Cotreatment of siCyPA-NPs and bortezomib decreases tumor cell proliferation and angiogenesis. (A) Representative immunostaining for CyPA expression in the bone marrow of mice treated with siControl-NPs or siCyPA-NPs. Red/brown stain is positive for CyPA. (Scale bars, 20 μm.) (B) Representative immunostaining and (C) quantifications for CD138, Ki-67, CD31, and cleaved caspase-3 (±SD) in sections of bone marrow following treatment with PBS, bortezomib, siCyPA-NPs, or both bortezomib and siCyPA-NPs. Red/brown stain is positive for each protein marker. Arrowheads indicate significant change in staining. (Scale bars, 100 μm) (n = at least 3 mice per group, *P < 0.05, **P < 0.01, ***P < 0.001; one-way ANOVA with multiple comparisons).
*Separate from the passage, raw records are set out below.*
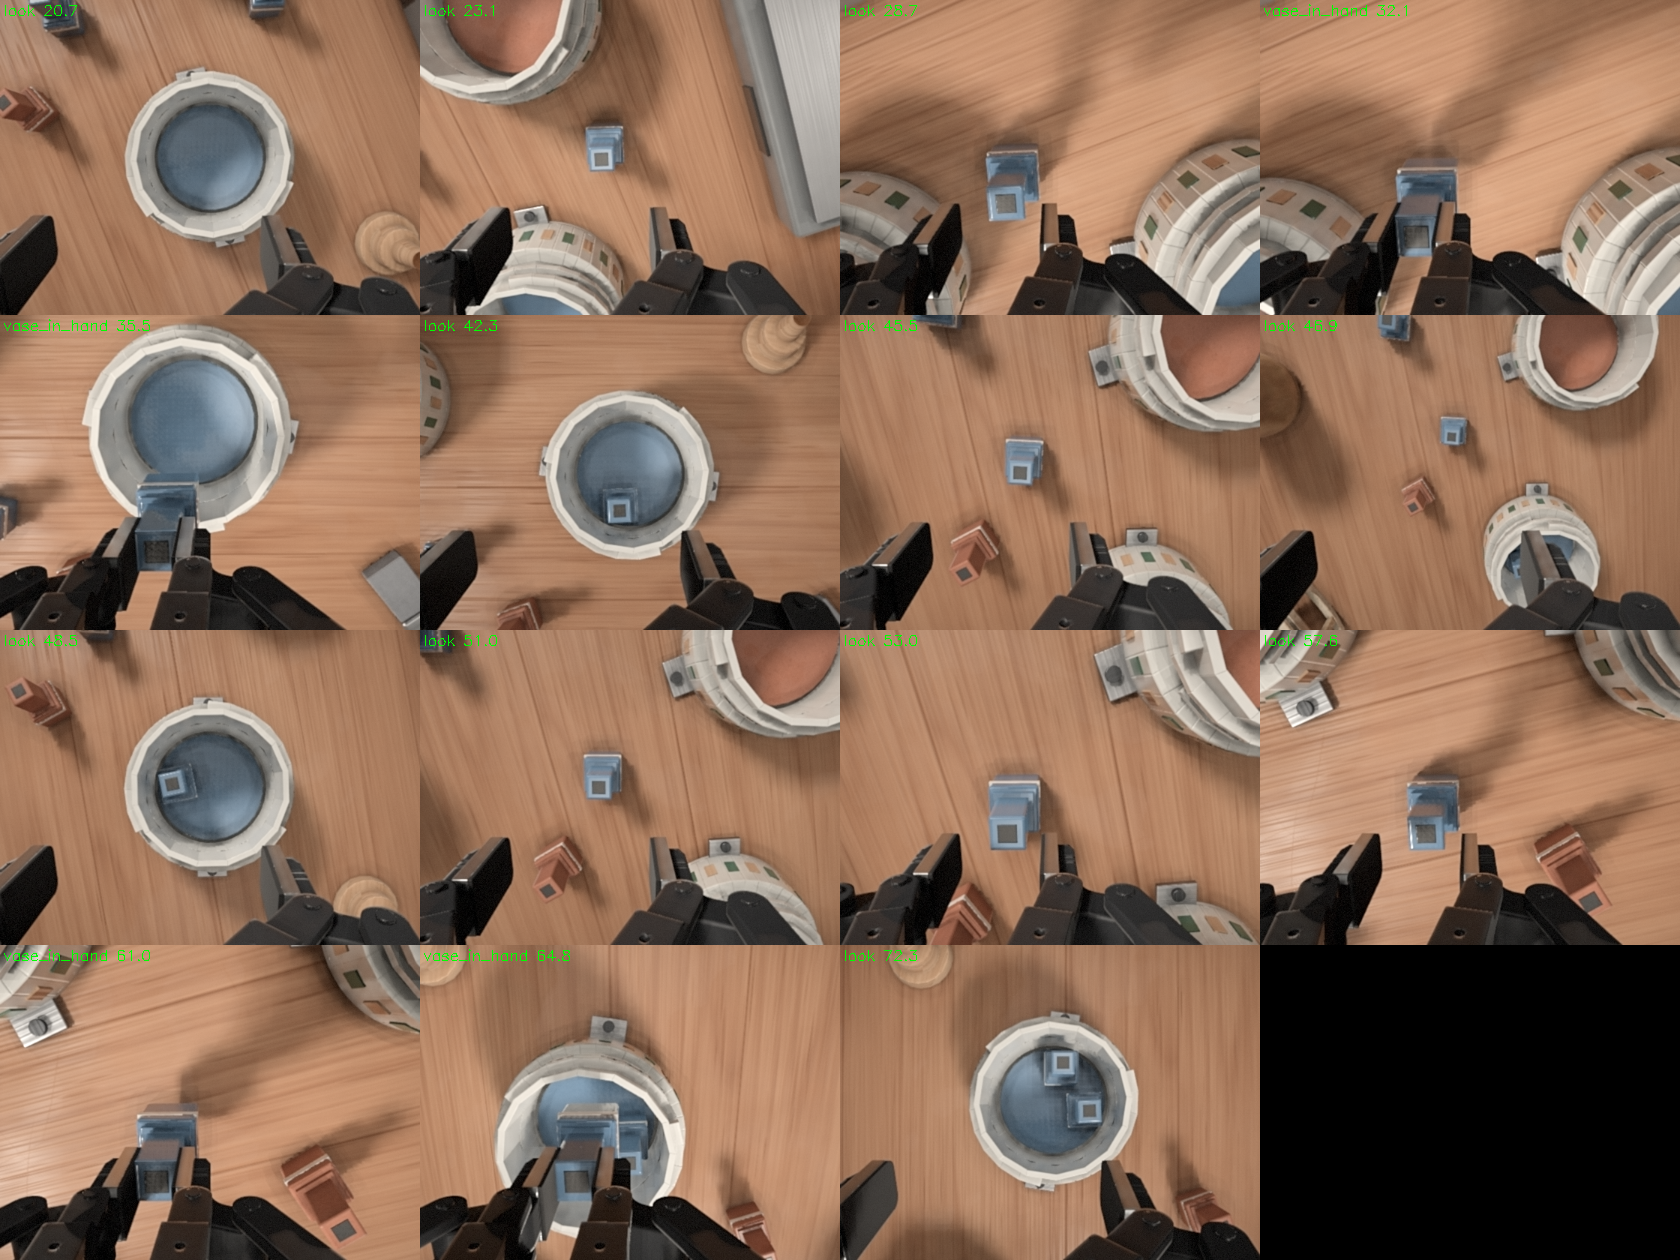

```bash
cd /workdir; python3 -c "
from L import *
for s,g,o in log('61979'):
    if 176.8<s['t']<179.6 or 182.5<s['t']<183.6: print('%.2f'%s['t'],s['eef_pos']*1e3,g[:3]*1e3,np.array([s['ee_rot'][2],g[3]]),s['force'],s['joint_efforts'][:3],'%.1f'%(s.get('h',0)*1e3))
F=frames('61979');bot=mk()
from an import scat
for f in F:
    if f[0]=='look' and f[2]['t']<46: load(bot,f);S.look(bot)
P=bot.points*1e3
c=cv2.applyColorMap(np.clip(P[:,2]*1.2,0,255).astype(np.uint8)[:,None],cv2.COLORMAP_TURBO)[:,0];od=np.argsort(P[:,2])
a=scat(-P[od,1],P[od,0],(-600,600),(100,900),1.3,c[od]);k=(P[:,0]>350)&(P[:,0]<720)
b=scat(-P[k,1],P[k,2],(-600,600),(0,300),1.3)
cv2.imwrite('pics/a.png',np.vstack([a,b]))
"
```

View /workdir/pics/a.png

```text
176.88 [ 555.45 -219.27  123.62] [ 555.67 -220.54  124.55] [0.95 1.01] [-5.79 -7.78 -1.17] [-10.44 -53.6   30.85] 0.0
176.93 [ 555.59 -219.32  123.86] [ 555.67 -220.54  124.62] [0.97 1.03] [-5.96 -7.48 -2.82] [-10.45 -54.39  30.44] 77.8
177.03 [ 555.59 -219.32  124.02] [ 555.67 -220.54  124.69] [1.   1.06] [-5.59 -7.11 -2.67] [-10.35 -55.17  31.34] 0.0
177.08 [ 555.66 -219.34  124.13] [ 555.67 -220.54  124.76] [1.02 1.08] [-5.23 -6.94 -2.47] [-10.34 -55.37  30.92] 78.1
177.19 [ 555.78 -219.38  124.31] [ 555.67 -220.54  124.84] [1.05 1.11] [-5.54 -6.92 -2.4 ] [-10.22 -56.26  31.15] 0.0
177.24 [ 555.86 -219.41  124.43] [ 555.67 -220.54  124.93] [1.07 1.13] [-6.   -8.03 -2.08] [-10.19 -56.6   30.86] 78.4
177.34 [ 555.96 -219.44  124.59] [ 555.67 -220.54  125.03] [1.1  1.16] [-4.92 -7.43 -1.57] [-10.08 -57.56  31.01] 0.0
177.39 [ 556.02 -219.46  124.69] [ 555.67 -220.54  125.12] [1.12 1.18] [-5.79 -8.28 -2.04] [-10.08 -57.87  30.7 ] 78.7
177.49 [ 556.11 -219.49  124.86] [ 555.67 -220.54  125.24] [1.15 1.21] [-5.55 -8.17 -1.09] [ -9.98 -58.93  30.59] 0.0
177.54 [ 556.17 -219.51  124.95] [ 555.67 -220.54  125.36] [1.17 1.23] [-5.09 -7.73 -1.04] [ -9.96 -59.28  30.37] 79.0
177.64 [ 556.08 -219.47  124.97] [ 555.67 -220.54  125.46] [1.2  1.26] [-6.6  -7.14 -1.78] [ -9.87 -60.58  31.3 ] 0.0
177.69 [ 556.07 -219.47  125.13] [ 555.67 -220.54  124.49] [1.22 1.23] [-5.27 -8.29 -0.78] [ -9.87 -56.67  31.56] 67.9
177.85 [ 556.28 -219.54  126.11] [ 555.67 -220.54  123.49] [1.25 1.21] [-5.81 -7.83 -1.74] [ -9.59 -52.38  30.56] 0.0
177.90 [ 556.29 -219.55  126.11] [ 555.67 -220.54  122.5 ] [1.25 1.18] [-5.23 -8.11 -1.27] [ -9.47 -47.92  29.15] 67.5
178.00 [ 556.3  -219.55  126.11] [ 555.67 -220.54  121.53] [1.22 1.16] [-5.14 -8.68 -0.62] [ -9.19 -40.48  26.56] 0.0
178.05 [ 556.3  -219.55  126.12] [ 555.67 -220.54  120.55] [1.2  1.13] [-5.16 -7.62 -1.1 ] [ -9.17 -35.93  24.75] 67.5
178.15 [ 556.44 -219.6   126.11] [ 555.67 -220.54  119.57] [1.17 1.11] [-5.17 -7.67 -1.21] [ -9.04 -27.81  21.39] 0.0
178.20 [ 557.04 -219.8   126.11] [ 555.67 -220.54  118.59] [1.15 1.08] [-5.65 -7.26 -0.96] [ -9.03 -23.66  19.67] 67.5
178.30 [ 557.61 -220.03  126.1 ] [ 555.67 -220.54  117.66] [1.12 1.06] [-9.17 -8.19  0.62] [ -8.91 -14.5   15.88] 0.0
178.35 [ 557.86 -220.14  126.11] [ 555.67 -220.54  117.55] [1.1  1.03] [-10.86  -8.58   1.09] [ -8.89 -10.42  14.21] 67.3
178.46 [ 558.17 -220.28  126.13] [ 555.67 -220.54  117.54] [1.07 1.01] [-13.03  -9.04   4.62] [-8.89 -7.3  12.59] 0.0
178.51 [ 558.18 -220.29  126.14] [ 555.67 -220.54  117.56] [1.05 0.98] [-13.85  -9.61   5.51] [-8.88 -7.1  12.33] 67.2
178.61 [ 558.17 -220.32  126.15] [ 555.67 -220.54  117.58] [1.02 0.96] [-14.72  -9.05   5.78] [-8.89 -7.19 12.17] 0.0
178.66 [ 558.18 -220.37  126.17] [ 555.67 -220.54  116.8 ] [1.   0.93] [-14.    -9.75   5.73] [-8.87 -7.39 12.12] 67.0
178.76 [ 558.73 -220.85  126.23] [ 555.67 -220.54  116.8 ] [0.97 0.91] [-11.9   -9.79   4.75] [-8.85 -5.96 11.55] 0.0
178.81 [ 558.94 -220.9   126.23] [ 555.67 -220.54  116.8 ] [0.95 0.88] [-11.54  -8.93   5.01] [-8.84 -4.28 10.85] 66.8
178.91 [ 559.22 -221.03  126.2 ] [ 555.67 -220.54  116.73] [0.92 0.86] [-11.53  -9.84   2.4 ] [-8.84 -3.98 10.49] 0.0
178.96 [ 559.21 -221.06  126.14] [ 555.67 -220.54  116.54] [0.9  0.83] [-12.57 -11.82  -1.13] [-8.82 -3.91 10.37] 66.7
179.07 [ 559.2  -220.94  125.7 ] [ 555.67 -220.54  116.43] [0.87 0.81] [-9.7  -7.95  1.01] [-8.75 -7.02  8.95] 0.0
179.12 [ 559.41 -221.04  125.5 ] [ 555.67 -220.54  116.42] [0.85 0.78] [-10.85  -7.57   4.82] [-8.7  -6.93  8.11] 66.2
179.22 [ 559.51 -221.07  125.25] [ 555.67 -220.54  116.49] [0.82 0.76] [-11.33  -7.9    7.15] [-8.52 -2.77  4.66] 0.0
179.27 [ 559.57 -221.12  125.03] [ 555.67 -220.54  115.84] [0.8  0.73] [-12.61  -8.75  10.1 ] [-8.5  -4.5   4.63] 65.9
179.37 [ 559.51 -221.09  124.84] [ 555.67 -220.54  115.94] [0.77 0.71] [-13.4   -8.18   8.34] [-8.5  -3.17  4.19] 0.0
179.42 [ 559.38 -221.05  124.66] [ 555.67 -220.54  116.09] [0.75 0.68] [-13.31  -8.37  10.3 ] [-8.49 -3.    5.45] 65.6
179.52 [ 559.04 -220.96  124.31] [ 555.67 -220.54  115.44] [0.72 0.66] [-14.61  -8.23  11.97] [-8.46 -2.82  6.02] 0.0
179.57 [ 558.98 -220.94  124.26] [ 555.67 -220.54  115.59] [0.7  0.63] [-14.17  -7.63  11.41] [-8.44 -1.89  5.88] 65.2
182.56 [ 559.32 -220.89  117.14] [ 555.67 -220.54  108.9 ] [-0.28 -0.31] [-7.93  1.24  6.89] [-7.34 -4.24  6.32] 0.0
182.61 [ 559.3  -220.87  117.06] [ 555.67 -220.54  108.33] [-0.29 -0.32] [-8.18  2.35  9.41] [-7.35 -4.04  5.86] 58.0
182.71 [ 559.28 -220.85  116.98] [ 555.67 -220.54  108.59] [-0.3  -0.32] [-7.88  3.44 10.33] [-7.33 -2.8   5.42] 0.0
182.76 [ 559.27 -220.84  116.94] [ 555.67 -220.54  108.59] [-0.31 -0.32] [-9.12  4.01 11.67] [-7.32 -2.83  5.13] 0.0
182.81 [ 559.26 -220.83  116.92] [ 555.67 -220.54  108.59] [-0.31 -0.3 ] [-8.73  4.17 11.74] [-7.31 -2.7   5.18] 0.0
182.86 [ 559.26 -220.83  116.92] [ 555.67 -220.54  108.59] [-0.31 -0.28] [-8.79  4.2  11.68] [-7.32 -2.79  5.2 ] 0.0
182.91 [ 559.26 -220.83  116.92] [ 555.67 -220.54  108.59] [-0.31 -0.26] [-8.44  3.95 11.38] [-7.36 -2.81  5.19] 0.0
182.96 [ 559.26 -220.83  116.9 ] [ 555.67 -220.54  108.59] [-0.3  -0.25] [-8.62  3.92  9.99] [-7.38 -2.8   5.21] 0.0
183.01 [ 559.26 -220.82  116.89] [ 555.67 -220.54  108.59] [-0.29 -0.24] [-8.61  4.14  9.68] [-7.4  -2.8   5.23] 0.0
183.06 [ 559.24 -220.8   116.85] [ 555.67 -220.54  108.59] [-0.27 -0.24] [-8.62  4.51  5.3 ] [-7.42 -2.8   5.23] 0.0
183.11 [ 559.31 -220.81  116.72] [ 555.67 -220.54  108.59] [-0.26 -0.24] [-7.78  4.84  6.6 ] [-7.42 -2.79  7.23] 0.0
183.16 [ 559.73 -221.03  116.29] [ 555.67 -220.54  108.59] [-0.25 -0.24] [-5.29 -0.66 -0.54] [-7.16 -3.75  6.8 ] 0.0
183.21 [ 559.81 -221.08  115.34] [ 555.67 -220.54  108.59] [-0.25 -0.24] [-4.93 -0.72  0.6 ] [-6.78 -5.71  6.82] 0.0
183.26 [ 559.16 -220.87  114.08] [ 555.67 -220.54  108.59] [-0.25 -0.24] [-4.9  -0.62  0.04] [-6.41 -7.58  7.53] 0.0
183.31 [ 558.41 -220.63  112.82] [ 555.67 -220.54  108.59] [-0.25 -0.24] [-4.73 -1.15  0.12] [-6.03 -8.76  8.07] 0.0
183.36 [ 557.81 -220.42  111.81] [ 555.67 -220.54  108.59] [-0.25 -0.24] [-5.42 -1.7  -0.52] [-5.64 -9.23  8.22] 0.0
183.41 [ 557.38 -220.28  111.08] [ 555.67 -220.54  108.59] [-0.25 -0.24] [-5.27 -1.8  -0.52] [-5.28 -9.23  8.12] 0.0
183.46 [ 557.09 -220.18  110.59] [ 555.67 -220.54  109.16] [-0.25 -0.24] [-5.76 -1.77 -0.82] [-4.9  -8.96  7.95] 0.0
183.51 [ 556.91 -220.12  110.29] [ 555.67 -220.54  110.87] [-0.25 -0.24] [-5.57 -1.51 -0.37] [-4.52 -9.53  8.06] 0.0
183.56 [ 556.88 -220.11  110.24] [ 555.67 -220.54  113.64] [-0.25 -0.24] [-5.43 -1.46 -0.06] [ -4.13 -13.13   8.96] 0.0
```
Overall, this work shows that the siCyPA-NP system has the potential to be an effective MM therapy, particularly in combination with bortezomib treatment. The silencing of CyPA decreased MM invasion across BMECs and disrupted interactions between BMECs and MM cells. When combined with bortezomib, CyPA silencing sensitized MM cells to therapy, which reduced proliferation and angiogenesis, and ultimately extended mouse survival. Furthermore, our in vivo screening results concur with those of previous reports using PEI for NP-based drug delivery, specifically for endothelial cell targeting (21, 23, 25), and further confirmed that NP composition is critical to enhance tissue specificity (22, 24, 25, 27). In addition, we also showed a weak correlation between in vivo and in vitro screening results, where the NP least effective in vivo outperformed the rest of the NP formulations in vitro, which is in line with what others have previously published in the field (31). To conclude, we believe that beyond MM therapeutics, the presented system could be modified for siRNA delivery to other inflammatory sites, whether for CyPA or other relevant therapeutic targets in a variety of diseases. For example, we show siRNA delivery to the lung (Fig. 2C), where CyPA has been shown to have a crucial role in pulmonary arterial hypertension and non-small cell lung cancer (32–34). Thus, we consider that this study demonstrates the potential to develop NPs to target other vascular beds in vivo and the advancement in the field for RNAi-based therapeutics. Using nucleic acid therapeutics, this platform could control the interactions between a range of endothelial cell and cancer cell types. Broadly, this study presents a combinatorial therapeutic strategy to target the bone marrow microenvironment, rather than cancer cells themselves, as means to treat MM, which could be extended to treat other blood malignancies, or malignancies that metastasize to bone.
Materials and Methods
Polymer–Lipid Synthesis.
Polymer–lipids were synthesized by reacting low-molecular-weight PEI (Sigma-Aldrich, St. Louis, MO, USA) with C15 epoxide-terminated alkyl tails (Tokyo Chemical Industry, Tokyo, Japan) at 90 °C in 100% ethanol for 48 to 72 h at a 14:1 molar ratio as described previously (21, 30). Polymer–lipids were purified via flash chromatography to separate the optimized hydrophobic C15:hydrophilic PEI ratio, as described previously (21).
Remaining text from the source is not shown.